「ザ・グレイテスト・ソングス・オブ・ザ・エイティーズ/バリー・マニロウ」 08年 評価3.5


『セヴンティーズ』が予測以上に気持ちの良いカバーアルバムだったので、私が最も嵌っていた80年代のカバー集についても、「素直になれなくて/シカゴ」や「見つめて欲しい/フィル・コリンズ」、「ニューヨーク・シティ・セレナーデ/クリストファー・クロス」、「タイム・アフター・タイム/シンディ・ローパー」といった名曲のカバーが収められていることもあって買ってみた。

 結果から言うと『セヴンティーズ』にはかなり及ばない。その原因は同じポップス、ポップ・ロックからの選曲ではあっても、同じテンポで雰囲気も似ているかなり狭いジャンルからほとんどの曲が選ばれており、原曲にほぼ忠実にカバーしていることもあり飽きがくることが第一。また、前作ではバリー自身の持ち歌7曲のアコースティック・バージョンが収められており、これもかなり良かったが、今作にそれはないこと、音楽自体の問題ではないが、歌詞が載っていないので、よく知った曲であるのに口ずさめないことが主要因か。

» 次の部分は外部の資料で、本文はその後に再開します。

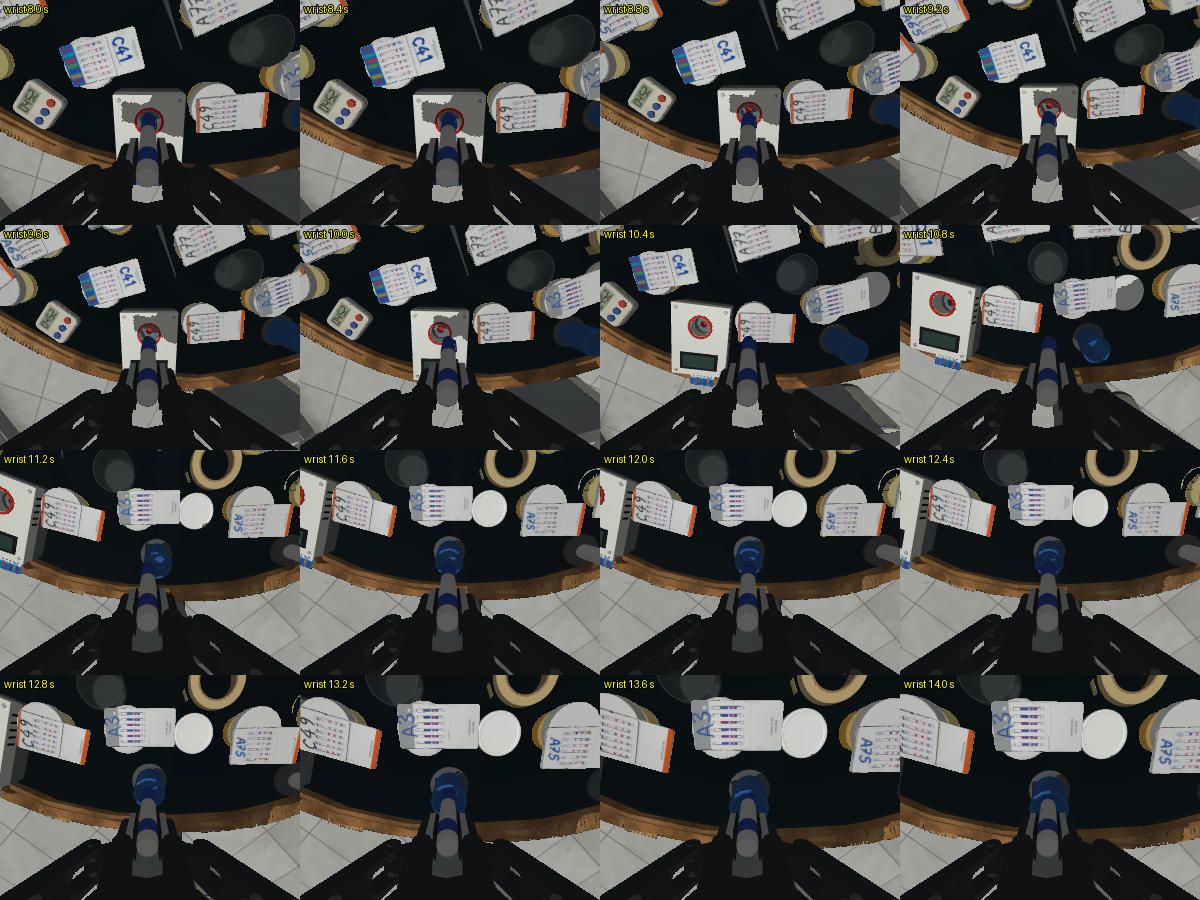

また、80年代の曲ということで、何度も原曲のPVを観て、それぞれのアーティストの外観も含めた個性が脳裏に焼きついており、原曲とカバーの良し悪しの差が『セヴンティーズ』よりかなりはっきり感じられてしまうということもあろう。

 とはいっても良い曲ばかりが収められているので評価は3.5になる。が、あまり持っている意味はない。唯一「心の愛/スティーヴィー・ワンダー」がかなり原曲と異なるボサノバ、オーケストラアレンジとなっており、これは原曲より良い出来かもしれない。